Back to Daily Question archive

AS Daily A Level Physics question

2026-05-30 OCR A Practical Skills & Data (M1) Module 1: Development of practical skills — Graphical analysis (gradients/intercepts; testing proportionality) Module 4: Electric circuits (AS) — Energy and power in DC circuits

A student investigates whether the electrical power P delivered to a small heater is proportional to the square of the current I through it. They obtain two readings: at I = 0.40 A, P = 1.9 W; at I = 0.80 A, P = 7.6 W. Without using logs, which statement must be true when using a straight-line test to assess this model and estimate the constant?

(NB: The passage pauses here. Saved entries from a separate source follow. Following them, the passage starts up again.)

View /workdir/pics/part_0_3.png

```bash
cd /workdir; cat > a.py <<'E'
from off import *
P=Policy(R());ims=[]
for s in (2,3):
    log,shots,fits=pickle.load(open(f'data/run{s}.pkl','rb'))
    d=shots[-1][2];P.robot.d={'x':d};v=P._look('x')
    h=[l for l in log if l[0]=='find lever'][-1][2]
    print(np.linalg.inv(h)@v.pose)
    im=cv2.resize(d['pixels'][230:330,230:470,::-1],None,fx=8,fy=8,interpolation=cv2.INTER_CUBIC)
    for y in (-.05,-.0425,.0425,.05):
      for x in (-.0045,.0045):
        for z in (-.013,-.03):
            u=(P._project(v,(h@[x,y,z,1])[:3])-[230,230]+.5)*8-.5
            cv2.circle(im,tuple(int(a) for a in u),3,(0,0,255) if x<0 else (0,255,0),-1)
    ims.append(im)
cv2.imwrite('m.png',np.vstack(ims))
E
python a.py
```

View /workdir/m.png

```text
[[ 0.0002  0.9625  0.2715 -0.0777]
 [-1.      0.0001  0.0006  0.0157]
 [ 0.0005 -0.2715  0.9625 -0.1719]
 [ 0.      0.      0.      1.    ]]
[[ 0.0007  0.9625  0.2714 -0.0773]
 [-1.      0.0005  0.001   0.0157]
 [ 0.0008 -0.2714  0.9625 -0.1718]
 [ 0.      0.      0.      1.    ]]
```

  1. A Plot P against I; expect a straight line through the origin; doubling I should double P; using I = 0.40 A gives a gradient about 4.8 W A^-1.
  2. B Plot P against I^2; expect a straight line through the origin; doubling I should roughly quadruple P; using I = 0.40 A gives a gradient about 12 W A^-2. (correct)
  3. C Plot I^2 against P; expect a straight line through the origin; using I = 0.40 A gives a gradient about 12 and this equals the resistance.
  4. D Plot P against 1/I; expect a straight line; using I = 0.80 A gives a gradient about 6.1 in units of W·A.

Answer

The correct answer is B.

Correct: B — Plot P against I^2; expect a straight line through the origin; doubling I should roughly quadruple P; using I = 0.40 A gives a gradient about 12 W A^-2. This tests the square-law directly: P/I^2 ≈ 1.9/0.16 ≈ 12 (and 7.6/0.64 ≈ 12), so points lie on a line through the origin with gradient ≈ 12 (equal to the constant, numerically the resistance in Ω). A is wrong because a square-law does not give P ∝ I, so doubling I should quadruple P, not double; plotting P vs I would curve, and the quoted gradient/units do not represent the constant here. B is correct because plotting P vs I^2 gives a straight line through the origin for P ∝ I^2, and P/I^2 from the data is consistent (~12). C is wrong because while plotting I^2 vs P can give a straight line, its gradient is 1/R ≈ 0.084 A^2 W^-1, not ≈ 12, so the stated value and interpretation are incorrect. D is wrong because P vs 1/I is not linear for P ∝ I^2 (it would vary as 1/(1/I)^2), and the quoted gradient/units are not a valid test of the model.